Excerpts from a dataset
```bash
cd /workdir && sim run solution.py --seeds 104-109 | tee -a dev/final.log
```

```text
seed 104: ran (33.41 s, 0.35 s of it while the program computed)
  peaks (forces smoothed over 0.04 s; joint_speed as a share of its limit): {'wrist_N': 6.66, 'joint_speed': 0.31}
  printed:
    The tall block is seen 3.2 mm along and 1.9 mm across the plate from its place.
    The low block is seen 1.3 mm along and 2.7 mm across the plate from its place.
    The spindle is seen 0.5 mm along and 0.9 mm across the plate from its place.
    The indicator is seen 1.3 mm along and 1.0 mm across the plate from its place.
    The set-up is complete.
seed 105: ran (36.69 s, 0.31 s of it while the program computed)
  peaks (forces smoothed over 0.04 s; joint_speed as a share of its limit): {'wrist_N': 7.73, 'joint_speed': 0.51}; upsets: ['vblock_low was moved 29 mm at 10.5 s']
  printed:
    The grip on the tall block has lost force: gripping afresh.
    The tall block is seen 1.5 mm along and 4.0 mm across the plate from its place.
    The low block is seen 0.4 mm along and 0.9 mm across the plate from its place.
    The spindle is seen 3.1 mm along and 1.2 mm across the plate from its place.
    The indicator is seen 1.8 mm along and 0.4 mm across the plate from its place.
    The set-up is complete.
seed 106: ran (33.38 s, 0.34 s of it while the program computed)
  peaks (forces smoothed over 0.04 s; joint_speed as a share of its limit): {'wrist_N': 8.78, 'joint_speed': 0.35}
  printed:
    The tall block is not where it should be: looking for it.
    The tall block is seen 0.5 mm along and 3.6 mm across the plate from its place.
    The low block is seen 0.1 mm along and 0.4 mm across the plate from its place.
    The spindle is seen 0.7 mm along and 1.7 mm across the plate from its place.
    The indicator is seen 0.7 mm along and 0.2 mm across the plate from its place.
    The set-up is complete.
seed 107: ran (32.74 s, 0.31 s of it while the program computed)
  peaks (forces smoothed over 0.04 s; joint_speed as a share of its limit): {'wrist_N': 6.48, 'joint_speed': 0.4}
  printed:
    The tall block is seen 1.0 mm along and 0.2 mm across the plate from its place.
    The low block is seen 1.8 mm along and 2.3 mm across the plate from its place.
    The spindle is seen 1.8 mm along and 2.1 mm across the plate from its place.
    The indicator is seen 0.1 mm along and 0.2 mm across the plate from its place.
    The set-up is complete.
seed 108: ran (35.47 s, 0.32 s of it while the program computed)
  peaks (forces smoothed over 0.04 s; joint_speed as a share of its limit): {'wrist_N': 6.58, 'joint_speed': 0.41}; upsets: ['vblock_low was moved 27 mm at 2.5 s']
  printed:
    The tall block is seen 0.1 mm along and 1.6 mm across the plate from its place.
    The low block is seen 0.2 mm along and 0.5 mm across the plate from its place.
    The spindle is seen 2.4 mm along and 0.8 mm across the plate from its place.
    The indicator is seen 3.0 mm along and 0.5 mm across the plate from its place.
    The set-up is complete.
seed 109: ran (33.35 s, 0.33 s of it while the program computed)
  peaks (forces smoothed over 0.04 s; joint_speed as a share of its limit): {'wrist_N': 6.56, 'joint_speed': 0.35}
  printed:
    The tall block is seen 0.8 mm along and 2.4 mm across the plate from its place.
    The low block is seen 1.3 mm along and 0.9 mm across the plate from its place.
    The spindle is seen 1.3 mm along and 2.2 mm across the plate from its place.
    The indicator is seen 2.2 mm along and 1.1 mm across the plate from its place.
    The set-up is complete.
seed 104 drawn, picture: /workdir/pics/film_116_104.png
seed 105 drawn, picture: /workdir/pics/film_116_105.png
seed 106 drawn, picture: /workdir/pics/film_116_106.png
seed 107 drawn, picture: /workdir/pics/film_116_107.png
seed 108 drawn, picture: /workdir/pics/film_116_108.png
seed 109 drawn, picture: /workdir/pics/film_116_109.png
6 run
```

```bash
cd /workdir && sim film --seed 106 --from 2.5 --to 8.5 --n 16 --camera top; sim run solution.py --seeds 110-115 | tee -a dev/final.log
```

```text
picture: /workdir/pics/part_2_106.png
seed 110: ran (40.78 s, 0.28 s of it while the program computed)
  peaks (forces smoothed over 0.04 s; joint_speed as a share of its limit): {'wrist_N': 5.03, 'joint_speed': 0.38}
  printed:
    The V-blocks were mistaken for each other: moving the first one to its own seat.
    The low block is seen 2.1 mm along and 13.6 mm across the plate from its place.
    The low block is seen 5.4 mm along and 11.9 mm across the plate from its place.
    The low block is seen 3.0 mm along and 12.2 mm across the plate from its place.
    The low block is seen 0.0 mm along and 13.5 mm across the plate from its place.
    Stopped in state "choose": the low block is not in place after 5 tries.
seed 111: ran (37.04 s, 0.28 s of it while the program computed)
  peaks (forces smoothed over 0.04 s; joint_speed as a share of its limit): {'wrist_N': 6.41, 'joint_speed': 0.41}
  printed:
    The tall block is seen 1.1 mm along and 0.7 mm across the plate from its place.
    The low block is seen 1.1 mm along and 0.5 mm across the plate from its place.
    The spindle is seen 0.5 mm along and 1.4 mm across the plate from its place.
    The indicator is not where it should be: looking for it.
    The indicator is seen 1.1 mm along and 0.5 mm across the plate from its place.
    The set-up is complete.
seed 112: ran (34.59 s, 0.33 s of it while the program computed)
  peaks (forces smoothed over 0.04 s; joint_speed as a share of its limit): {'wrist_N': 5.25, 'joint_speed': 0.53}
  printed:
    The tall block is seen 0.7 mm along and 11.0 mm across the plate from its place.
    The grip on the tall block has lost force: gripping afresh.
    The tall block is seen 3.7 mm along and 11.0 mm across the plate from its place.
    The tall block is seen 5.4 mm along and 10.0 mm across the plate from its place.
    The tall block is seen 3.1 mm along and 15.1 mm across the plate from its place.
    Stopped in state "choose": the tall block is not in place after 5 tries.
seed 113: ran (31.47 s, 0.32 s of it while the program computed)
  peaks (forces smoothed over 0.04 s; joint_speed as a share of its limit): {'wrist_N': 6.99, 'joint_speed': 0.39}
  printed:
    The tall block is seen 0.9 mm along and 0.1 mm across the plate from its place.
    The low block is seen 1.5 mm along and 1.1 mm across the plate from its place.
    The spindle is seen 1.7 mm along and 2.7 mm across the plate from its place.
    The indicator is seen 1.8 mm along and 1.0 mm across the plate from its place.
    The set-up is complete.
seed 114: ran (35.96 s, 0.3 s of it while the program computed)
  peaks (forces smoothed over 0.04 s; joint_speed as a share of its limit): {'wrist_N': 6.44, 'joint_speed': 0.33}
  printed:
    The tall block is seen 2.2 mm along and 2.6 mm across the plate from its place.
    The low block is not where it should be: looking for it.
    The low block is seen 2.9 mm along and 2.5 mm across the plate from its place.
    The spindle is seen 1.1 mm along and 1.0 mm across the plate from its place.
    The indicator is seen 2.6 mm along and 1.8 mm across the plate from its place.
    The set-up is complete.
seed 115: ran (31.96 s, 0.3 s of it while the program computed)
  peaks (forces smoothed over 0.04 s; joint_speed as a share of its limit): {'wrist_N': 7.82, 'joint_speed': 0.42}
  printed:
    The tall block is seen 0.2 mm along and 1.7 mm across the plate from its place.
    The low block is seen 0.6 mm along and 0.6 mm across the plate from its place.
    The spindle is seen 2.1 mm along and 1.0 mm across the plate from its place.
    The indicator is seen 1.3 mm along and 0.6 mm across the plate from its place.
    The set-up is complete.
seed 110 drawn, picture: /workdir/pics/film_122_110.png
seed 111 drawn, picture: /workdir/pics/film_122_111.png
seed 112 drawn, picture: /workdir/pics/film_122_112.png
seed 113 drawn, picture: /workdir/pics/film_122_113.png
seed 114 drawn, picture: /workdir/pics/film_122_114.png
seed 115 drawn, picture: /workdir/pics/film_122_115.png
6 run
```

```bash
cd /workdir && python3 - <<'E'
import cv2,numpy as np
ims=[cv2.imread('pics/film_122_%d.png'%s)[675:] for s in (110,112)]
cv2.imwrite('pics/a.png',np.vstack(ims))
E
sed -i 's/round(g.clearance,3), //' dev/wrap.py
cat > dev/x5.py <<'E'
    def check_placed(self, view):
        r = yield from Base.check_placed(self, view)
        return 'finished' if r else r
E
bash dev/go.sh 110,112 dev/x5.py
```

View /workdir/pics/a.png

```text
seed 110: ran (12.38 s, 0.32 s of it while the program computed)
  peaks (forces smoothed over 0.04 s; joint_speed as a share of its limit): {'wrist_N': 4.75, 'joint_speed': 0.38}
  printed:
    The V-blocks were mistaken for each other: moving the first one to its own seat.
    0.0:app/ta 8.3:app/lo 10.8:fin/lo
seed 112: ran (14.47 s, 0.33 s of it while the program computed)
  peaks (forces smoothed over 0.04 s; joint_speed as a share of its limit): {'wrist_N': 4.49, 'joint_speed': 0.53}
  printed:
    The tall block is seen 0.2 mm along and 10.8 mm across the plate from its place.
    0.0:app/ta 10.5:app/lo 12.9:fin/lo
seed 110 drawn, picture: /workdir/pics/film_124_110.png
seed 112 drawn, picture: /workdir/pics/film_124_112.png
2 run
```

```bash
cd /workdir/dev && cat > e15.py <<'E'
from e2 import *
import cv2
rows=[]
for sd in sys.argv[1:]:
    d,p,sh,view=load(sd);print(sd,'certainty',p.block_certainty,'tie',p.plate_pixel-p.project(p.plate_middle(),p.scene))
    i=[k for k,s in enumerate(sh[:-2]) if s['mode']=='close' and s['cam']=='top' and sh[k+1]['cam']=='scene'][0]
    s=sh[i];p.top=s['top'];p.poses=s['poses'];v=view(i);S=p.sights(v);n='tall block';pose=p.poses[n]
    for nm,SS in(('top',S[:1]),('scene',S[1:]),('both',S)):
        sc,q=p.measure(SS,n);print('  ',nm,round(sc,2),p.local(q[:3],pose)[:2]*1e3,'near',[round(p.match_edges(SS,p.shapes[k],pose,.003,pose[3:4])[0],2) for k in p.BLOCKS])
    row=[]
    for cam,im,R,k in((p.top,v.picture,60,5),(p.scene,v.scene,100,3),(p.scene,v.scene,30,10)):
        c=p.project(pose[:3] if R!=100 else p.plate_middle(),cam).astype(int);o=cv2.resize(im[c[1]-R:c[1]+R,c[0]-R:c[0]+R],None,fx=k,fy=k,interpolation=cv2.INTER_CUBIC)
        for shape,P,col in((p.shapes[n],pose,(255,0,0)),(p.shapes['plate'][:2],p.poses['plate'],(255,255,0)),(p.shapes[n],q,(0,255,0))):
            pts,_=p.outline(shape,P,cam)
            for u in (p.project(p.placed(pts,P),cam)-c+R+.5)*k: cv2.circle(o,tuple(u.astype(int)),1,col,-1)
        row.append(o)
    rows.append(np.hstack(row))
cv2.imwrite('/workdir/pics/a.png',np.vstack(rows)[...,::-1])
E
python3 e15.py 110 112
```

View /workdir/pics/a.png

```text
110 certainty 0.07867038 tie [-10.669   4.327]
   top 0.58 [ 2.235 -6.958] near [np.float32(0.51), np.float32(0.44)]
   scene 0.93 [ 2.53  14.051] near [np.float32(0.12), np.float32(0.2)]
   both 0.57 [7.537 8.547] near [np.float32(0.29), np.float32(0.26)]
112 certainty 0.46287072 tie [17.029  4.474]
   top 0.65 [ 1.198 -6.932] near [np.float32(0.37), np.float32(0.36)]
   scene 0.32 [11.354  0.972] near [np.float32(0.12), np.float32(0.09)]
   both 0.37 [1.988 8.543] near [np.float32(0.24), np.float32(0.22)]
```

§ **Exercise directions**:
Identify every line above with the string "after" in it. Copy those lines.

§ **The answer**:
    Stopped in state "choose": the low block is not in place after 5 tries.
    Stopped in state "choose": the tall block is not in place after 5 tries.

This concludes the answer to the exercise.